In four more weeks I was leaving for my own time, or at least attempting to. How could I offer my whole heart to Bryant, knowing that it would be broken when we parted forever?

But there something else that I didn’t want to contemplate too hard. I knew that if I ever did give my heart completely to Bryant, it wouldn’t be nearly enough. I would have to give my entire self, my soul, my entire being as well. And if I did that, I wouldn’t just be scarred, once I returned to my old life. I would be entirely crushed into a million pieces, never to be whole again.

“We do care about each other, of course, but...”

“But not love,” Alice added at my hesitancy. “Can you grow to love him though, do you think? Because I know Michael, and he is completely smitten with you, Callista.”

Was he?

How could he, though? Yes, we shared many intimate conversations, but there was always something that he held back from me, some secret part of him that he wouldn’t share.

At first it hadn’t bothered me, but that mysterious wall between us continued to grow, thicken. Nothing I said or did seem to breach it. It was too reminiscent of the myriad of secrets my mother kept from me all of my life.

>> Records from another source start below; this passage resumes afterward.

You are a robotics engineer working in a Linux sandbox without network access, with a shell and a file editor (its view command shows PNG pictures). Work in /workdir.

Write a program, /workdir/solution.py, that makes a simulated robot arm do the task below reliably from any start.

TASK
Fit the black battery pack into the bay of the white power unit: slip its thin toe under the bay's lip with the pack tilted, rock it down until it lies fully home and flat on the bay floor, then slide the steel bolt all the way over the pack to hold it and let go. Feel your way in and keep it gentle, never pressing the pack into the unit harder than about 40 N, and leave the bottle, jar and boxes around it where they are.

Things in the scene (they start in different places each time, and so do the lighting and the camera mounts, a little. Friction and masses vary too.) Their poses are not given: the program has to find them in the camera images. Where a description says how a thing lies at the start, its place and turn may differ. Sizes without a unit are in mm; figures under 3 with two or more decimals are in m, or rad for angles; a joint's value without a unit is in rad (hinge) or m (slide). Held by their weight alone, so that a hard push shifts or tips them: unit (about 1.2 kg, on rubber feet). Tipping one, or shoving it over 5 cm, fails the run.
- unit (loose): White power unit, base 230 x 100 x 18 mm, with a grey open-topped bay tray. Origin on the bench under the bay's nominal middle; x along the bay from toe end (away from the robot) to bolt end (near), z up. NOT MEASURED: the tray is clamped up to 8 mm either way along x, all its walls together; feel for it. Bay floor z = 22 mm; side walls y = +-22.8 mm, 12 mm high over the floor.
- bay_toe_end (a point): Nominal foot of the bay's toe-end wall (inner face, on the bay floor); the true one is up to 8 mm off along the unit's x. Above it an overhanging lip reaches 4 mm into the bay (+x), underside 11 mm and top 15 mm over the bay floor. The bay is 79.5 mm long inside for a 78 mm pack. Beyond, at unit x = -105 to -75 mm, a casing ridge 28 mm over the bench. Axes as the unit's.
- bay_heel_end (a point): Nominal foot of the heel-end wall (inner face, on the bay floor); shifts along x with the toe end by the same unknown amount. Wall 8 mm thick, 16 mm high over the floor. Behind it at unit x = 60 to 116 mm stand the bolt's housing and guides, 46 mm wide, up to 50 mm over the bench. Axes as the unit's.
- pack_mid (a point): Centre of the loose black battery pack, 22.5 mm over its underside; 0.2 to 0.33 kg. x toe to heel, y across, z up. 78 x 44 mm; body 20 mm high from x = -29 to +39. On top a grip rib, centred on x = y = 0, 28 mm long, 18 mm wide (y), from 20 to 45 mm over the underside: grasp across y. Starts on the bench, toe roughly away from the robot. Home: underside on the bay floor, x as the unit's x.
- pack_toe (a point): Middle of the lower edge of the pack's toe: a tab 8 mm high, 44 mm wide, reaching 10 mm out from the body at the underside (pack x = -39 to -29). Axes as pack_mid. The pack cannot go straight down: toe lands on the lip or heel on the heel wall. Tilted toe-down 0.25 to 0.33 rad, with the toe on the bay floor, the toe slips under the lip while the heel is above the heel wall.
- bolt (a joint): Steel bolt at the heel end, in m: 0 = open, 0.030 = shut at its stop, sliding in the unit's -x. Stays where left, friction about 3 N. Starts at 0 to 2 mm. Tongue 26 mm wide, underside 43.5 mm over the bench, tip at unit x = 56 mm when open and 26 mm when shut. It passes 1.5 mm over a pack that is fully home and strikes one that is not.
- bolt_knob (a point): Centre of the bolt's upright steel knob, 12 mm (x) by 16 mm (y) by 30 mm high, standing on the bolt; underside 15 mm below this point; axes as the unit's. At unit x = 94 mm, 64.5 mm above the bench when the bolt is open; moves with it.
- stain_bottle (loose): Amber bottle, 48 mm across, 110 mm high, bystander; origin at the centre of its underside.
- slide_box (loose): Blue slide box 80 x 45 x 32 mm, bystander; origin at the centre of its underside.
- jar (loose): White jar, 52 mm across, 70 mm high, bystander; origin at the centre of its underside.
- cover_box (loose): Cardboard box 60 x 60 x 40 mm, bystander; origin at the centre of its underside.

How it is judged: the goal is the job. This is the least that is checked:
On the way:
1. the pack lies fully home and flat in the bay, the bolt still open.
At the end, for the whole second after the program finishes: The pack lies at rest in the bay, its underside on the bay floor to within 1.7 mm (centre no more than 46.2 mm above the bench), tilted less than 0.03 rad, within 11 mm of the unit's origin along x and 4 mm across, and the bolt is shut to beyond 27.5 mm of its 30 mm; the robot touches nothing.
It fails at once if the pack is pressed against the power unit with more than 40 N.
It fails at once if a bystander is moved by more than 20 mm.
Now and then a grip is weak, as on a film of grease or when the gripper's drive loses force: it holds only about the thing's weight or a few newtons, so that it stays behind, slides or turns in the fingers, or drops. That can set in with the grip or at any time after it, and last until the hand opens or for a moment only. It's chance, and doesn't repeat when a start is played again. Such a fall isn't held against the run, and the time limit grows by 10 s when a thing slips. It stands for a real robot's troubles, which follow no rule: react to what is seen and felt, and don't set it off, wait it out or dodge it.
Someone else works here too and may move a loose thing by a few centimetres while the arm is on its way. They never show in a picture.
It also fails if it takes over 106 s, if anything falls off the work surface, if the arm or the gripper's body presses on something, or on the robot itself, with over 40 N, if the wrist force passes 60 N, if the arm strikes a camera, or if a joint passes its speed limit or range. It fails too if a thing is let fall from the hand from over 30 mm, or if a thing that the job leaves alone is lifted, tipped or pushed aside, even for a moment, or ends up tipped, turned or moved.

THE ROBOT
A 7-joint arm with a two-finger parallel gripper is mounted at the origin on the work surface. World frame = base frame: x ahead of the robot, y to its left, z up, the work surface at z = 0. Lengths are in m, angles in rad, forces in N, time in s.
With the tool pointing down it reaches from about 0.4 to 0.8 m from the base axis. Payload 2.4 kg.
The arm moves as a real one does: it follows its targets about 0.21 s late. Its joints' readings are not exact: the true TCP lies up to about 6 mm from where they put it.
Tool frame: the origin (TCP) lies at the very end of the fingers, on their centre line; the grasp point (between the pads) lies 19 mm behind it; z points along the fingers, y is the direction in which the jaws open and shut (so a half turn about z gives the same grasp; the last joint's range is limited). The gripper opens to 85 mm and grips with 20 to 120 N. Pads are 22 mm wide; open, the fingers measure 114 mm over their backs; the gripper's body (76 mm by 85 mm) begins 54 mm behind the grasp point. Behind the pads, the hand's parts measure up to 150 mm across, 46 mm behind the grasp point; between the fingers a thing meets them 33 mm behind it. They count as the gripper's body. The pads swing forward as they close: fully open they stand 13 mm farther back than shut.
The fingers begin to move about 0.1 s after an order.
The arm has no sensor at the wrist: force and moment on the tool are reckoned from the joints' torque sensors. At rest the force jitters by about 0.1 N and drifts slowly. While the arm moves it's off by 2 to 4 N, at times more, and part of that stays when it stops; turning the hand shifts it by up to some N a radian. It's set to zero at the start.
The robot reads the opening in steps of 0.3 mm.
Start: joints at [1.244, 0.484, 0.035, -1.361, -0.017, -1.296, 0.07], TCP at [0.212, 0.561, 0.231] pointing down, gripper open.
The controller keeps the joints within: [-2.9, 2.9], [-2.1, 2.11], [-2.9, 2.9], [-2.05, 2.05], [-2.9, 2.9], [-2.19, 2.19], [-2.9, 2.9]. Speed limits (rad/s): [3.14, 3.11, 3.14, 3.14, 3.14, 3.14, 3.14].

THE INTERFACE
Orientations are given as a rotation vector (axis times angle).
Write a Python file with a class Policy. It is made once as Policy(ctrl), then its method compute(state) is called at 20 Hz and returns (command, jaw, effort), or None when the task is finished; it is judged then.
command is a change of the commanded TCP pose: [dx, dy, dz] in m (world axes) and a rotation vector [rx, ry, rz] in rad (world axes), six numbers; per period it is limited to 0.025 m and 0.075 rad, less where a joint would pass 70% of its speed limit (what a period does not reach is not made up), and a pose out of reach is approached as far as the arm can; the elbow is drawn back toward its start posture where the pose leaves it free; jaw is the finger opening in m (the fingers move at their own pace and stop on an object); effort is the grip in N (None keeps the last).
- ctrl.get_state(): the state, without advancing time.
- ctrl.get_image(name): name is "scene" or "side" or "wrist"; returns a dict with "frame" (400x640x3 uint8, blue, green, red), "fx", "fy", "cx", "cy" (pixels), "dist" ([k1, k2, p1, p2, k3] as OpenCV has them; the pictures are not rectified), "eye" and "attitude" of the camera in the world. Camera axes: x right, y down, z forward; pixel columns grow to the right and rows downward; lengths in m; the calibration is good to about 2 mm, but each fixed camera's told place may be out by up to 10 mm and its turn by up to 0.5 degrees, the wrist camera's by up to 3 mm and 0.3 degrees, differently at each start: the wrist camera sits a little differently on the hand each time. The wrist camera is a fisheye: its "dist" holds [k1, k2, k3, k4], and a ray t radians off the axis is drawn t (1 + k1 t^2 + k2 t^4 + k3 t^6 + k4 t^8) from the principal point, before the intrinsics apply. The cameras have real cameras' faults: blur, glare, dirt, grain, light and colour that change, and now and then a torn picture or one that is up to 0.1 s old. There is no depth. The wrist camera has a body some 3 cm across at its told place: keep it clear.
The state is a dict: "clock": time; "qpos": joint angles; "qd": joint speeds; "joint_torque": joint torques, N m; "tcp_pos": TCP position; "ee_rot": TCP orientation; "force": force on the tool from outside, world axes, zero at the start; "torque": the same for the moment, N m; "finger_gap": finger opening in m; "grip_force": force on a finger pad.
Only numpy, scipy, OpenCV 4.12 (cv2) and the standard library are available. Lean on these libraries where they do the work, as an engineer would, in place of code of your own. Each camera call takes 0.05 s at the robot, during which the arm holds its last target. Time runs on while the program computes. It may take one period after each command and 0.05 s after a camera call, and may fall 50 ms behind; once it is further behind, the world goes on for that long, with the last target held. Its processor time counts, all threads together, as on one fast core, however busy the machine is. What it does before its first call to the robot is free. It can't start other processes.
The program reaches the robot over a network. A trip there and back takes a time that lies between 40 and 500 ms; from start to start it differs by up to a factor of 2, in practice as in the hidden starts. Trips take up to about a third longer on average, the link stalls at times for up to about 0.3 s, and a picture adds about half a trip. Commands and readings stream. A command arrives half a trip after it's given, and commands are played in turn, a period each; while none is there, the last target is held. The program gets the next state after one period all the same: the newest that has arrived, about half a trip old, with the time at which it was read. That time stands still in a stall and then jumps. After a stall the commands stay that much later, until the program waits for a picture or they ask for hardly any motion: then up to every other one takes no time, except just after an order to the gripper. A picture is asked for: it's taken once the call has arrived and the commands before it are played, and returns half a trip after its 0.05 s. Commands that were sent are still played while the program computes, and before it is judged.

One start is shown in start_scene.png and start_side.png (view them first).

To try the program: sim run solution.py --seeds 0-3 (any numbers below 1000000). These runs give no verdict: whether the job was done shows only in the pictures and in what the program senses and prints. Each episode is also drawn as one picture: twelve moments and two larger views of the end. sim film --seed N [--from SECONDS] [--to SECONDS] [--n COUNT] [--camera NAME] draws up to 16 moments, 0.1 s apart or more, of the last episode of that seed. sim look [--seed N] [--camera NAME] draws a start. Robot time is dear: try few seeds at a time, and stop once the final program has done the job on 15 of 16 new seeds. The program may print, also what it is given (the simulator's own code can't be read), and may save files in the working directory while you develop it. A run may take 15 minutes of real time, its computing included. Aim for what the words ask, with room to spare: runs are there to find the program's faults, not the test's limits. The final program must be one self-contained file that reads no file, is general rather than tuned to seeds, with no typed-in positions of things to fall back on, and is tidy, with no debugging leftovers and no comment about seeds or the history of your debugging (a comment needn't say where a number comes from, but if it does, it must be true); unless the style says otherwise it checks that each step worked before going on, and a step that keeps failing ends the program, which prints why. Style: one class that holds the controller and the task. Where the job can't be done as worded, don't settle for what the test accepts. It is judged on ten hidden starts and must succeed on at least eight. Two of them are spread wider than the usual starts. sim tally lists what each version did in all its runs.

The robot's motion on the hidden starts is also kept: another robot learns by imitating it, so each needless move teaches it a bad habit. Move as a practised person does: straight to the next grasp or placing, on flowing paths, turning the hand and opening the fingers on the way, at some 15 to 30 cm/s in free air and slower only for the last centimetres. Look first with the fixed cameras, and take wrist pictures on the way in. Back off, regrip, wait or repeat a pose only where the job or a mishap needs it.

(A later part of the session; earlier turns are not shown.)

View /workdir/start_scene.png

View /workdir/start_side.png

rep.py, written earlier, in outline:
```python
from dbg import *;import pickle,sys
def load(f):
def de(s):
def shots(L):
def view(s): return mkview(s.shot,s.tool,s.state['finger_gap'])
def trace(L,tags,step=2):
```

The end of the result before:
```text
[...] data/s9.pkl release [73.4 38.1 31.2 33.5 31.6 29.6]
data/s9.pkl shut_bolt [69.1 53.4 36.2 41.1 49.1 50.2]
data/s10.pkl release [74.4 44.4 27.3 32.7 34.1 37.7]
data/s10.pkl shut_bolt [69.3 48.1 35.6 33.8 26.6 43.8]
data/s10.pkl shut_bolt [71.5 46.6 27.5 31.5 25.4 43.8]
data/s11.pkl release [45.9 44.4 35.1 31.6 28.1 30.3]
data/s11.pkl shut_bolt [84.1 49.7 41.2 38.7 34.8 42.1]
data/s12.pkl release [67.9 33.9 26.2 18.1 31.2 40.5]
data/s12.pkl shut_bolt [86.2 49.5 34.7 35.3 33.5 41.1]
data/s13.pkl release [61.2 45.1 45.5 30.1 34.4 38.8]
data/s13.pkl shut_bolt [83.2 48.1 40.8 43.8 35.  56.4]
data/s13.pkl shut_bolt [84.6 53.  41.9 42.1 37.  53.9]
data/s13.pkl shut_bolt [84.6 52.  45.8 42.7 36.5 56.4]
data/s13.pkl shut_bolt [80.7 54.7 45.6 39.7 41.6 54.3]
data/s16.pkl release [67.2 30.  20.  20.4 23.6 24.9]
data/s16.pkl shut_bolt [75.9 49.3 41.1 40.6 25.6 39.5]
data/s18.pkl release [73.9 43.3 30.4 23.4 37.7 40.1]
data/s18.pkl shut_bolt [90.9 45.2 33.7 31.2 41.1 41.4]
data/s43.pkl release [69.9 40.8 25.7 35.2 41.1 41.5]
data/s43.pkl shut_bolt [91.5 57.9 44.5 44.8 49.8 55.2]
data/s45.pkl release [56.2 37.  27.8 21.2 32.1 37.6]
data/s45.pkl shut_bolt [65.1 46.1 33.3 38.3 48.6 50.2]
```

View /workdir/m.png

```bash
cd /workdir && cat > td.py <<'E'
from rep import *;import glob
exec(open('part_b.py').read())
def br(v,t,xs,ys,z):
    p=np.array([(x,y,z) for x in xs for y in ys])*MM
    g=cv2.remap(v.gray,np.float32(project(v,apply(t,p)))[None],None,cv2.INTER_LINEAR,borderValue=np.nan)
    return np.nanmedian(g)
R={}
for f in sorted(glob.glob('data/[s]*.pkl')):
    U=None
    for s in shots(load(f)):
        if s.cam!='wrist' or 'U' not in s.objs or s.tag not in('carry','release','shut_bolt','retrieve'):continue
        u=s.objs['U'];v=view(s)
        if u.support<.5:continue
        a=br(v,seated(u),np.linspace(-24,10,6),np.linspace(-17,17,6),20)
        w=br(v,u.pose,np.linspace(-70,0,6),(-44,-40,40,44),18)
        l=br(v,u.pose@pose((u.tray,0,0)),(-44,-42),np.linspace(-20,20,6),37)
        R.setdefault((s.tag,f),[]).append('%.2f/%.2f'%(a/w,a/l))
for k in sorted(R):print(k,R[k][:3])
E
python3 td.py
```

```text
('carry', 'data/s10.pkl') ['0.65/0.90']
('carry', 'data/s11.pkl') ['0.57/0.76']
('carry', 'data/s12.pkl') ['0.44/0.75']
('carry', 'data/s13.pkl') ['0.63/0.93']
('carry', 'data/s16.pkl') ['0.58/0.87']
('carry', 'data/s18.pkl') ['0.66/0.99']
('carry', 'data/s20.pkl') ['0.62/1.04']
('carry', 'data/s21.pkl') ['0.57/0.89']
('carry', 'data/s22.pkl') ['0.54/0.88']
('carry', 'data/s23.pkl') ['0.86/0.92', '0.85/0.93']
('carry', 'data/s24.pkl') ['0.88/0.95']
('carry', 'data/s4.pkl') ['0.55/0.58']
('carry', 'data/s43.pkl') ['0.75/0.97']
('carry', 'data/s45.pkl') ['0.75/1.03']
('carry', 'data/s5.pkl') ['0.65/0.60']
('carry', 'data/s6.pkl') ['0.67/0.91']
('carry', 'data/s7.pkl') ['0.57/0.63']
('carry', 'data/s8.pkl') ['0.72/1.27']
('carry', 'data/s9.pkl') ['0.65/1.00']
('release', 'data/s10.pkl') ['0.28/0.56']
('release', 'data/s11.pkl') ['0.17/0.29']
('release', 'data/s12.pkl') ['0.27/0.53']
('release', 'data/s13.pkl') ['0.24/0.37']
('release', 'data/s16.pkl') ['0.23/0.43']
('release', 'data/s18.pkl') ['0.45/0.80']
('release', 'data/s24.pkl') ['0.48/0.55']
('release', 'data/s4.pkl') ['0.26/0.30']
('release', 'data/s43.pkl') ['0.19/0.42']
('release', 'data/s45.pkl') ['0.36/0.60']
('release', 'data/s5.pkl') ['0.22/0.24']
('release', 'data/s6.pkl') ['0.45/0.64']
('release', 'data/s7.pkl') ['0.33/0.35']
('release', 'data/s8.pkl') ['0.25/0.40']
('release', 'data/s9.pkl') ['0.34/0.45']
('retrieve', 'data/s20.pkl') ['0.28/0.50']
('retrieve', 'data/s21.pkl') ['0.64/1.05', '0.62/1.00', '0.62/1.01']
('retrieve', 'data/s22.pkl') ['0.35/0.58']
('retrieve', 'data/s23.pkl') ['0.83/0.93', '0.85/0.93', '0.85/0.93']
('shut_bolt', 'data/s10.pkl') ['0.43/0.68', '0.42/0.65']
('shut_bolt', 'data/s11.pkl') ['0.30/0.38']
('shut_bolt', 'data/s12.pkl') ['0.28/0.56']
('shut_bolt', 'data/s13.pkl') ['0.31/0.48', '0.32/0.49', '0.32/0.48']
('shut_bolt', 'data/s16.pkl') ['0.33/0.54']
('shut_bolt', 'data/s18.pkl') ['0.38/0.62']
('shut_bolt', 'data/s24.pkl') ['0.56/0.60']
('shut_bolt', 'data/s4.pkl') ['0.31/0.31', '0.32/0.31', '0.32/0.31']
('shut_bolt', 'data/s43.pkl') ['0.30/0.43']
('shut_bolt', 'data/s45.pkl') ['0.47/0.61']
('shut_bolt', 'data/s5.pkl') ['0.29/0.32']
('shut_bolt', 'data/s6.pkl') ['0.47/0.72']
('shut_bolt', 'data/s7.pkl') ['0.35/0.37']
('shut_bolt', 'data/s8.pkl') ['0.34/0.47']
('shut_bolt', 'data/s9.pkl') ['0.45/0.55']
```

So no, I could never fully give my heart over to Michael Bryant. Not when he didn’t fully trust me with his.

“He doesn’t trust me, Alice,” I said.

“Of course, he trusts you, Callista.”

I shook my head. “Not with everything. You know I’m right. And I can’t fully trust him with my heart, when he doesn’t trust me with his secrets. So, no, I can’t love Bryant. It’s not possible, not for me.”

“I see.”

Alice picked at the new dress slung over her arm, then set it aside, walked over to the bedroom door and closed it, then turned back to me.

“Henry never knew his father,” she said.

The drastic change in conversation threw me for a startled second.

“Oh, that’s...too bad,” I said. “You never do talk much about your late husband, Zachary. Did he die when Henry was very young then?”

“There is no Zachary Bautista,” Alice said, fixing her stare with mine. “Henry never knew his father, Dale Montgomery, because the man left when I found myself with child.”

Oh. Wow. Hmm.

Alice evaded her stare when adding, “The man was handsome and charming and said all the things a young girl wishes to hear, except ‘will you marry me?’ He left the night I told him that I was carrying his child, and I never heard from the man ever again.”

So Alice was unmarried and pregnant in a time when women in this situation were pariahs, tossed from their homes and communities.